Wellness Week Take Home Points

Move your body in any way at all – be opportunistic and be organised

Being well fed literally will fuel your performance……Just ask Dr. Jane Lemaire

 

Move your body – in any way at all

As a shift worker, it is really challenging to commit to a team sport, a regular yoga class or sometimes simply exercising when it’s daylight outside or when a gym is open.

When I started this journey towards wellbeing, I had to move 3 Saturday shifts as a Registrar so I could do a 6-week Intro to Yoga class. The stable ‘grounding’ in Yoga practice that was formed over that 6 weeks (excuse the pun!) is probably the main reason I still practise Yoga today, 8 years later.

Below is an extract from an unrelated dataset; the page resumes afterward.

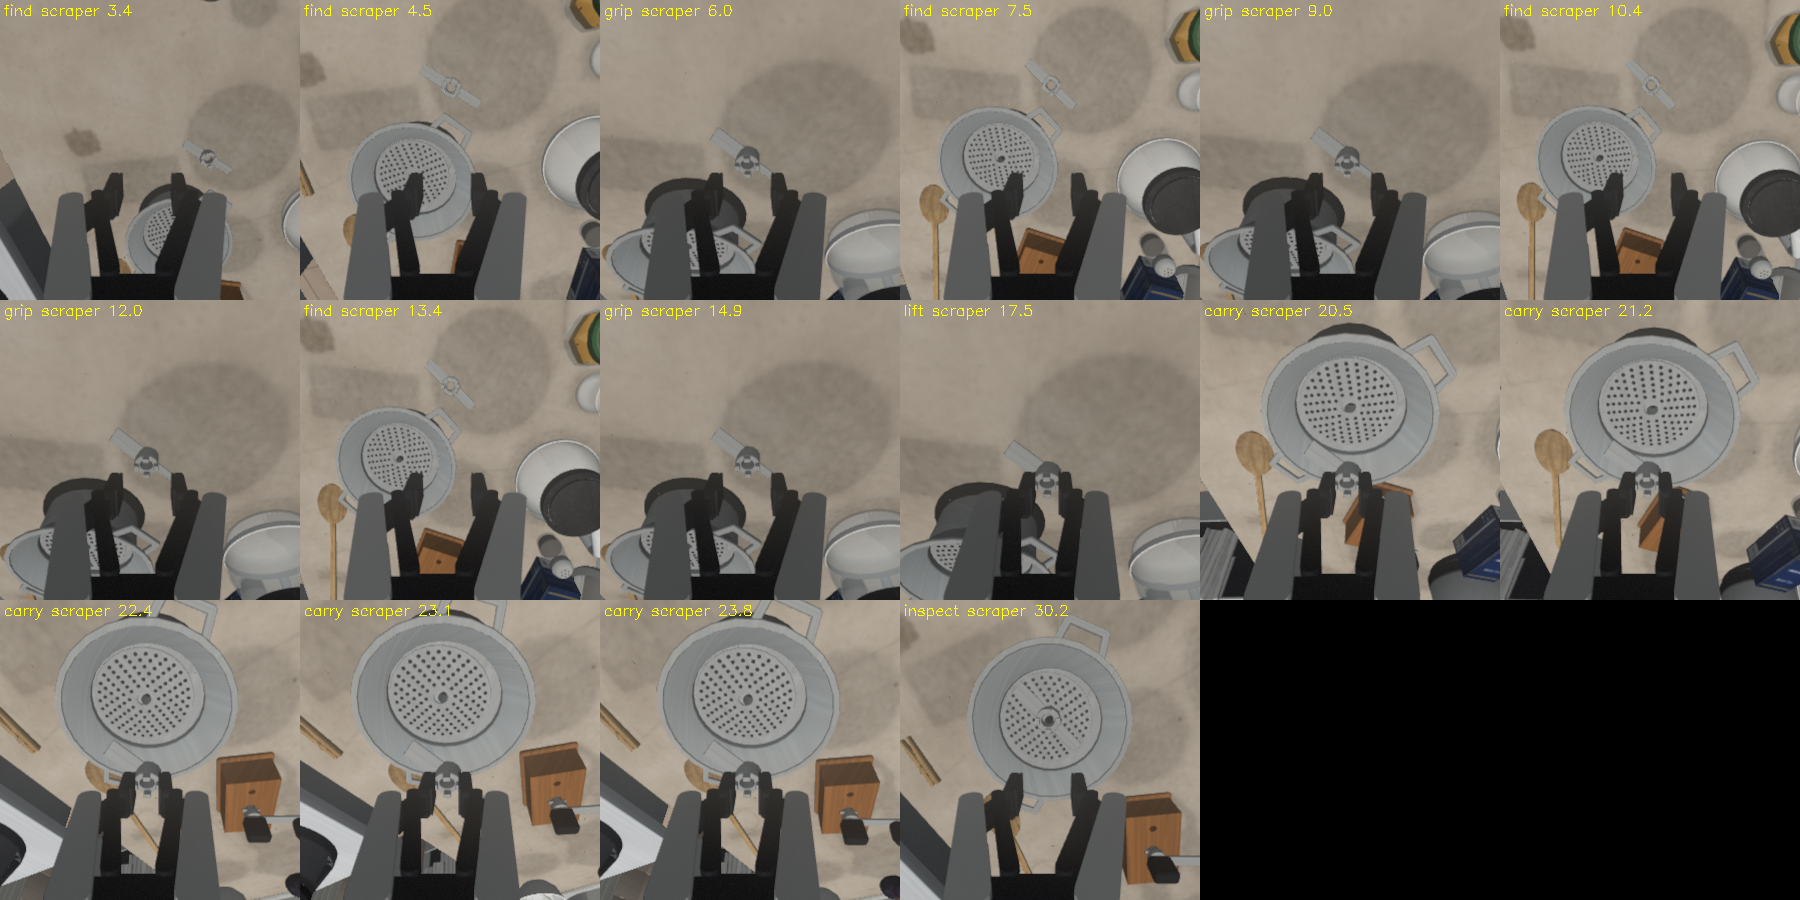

But that time off required effort and negotiation. Sometimes, you simply won’t have that control over your roster. So here are a few ideas to help you ‘Move your Body – in any way at all’ regardless of what your roster is.

Consider some of the following

  1. Do a ‘Schedule Hack’

In recent podcasts and posts by Emergency Medicine Cases and also Dr Dike Drummond, both have spoken about a Schedule Hack for wellness prioritisation. If your work schedule is on your phone, then considering formally scheduling your run, your yoga class or that Hip Hop dance class you’ve wanted to do for years.

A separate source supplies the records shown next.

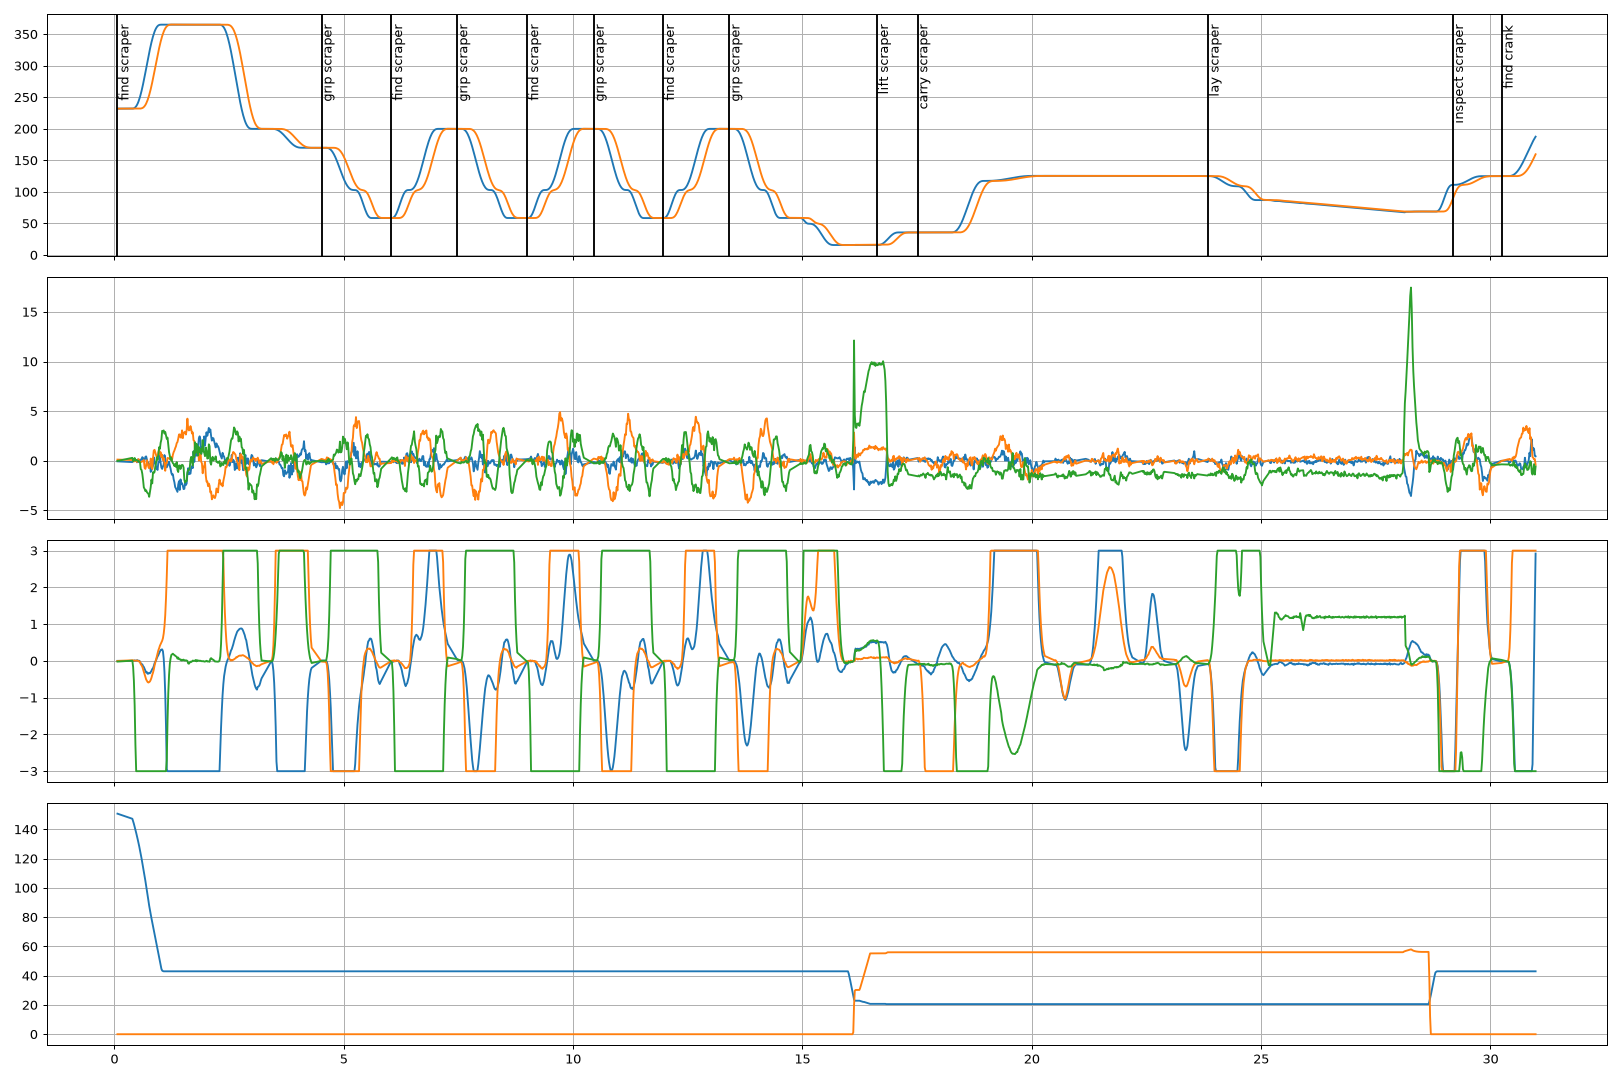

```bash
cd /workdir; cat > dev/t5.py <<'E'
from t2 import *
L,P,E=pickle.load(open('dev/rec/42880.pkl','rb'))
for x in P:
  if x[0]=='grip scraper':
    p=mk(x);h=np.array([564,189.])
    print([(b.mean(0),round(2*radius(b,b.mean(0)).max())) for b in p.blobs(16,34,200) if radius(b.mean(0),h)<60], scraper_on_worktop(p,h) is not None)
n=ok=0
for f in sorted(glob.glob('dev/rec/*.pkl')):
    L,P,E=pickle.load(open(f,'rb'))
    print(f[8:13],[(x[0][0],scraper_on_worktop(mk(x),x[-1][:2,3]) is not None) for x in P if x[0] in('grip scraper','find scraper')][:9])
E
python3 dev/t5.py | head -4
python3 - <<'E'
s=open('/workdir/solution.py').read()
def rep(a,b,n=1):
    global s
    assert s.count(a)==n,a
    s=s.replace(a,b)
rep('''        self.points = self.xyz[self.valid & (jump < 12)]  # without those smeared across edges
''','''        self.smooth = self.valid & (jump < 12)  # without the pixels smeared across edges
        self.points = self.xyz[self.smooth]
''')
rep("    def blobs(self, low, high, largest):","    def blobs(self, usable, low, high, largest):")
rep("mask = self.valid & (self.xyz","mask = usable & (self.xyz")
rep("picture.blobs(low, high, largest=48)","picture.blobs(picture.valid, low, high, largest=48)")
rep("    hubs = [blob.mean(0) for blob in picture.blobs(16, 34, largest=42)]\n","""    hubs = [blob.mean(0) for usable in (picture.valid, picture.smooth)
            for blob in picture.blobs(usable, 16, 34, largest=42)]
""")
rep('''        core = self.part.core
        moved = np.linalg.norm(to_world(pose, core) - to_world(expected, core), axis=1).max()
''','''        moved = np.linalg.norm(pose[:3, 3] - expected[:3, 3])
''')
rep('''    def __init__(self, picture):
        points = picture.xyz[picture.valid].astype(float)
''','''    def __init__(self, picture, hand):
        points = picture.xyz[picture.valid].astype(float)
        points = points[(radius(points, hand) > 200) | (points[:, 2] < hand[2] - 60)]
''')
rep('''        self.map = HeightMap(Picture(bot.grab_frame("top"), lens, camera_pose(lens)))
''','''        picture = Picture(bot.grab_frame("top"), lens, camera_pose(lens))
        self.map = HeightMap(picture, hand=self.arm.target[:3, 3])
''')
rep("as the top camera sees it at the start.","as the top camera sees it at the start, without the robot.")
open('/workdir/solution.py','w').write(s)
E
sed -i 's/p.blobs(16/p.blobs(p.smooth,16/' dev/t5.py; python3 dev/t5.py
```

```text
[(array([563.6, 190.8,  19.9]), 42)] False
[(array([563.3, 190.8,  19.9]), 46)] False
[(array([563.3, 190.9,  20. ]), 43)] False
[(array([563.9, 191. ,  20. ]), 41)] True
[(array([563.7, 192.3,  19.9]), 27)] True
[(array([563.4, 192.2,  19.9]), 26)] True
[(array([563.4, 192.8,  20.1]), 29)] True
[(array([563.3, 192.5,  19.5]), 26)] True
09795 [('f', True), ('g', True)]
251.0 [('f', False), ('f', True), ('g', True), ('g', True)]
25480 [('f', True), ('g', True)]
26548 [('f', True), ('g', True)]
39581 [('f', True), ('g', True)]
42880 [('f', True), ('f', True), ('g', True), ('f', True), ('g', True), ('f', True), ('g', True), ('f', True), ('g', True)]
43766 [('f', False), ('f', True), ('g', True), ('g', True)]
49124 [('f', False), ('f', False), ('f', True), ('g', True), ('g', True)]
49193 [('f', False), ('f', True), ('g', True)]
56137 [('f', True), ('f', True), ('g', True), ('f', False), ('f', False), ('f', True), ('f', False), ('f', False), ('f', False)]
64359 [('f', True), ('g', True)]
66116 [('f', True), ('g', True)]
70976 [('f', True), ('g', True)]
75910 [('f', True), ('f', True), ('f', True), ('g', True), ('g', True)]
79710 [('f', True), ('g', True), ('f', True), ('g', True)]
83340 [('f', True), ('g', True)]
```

Have a look this short online video by Dike Drummond for further information 

  1. Use shift work to your exercising advantage

Have you ever done a job where you worked Monday to Friday….When you went to a Spin class on Saturday morning and couldn’t get a bike because it was so busy? Or where you went to the pool on Sunday morning for a swim there was no real room in the Slow Lane for your sometimes uncoordinated front crawl (yes, that’s me in the slow lane holding everyone else up!)

How many of your non-shift working friends have the opportunity to go to an exercise class, yoga in my case, regularly at 10 am on a weekday when there is plenty room for your mat and time for your teacher to give you feedback? How many of those ‘normal’ people meet their personal trainer at 9am on a Wednesday when the gym or the park is empty and peaceful?

How can you keep fit, optimise your teams’ culture and make the shift-work work for you and your ED team?

At the Sunshine Coast University Hospital, they have an Ocean Swim Group and a Mountain Bike Group.

4 shift workers from both medical and nursing areas at my ED, just did a 100k walk for Oxfam – yes, they had to be organised but they trained every week for months despite the full-time shift workers they all are.

What could you do where you work to ‘make the shift work, work for you’?

  1. Multi-purpose exercise

If you want to feel more ‘efficient’, you can make that exercise time a bit more multi focused – do yoga and take care of your mind and your body, ring a friend you haven’t spoken to in months while you’re out walking or maybe even go to that Hip Hop dance class with that friend or even your husband!

  1. Any movement is good movement

As an ED doctor, I do more than an average of 7,000 – 10,000 steps every day. I work in a smaller ED but still seem to always get that number. This is called incidental exercise.

We are at a disadvantage as shift workers when it comes to many other things but when we are busy, we probably have one of the best jobs for keeping up our step counts! Turn on the step counter on your phone if you carry it at work or your smart watch – see how many steps you do on shift.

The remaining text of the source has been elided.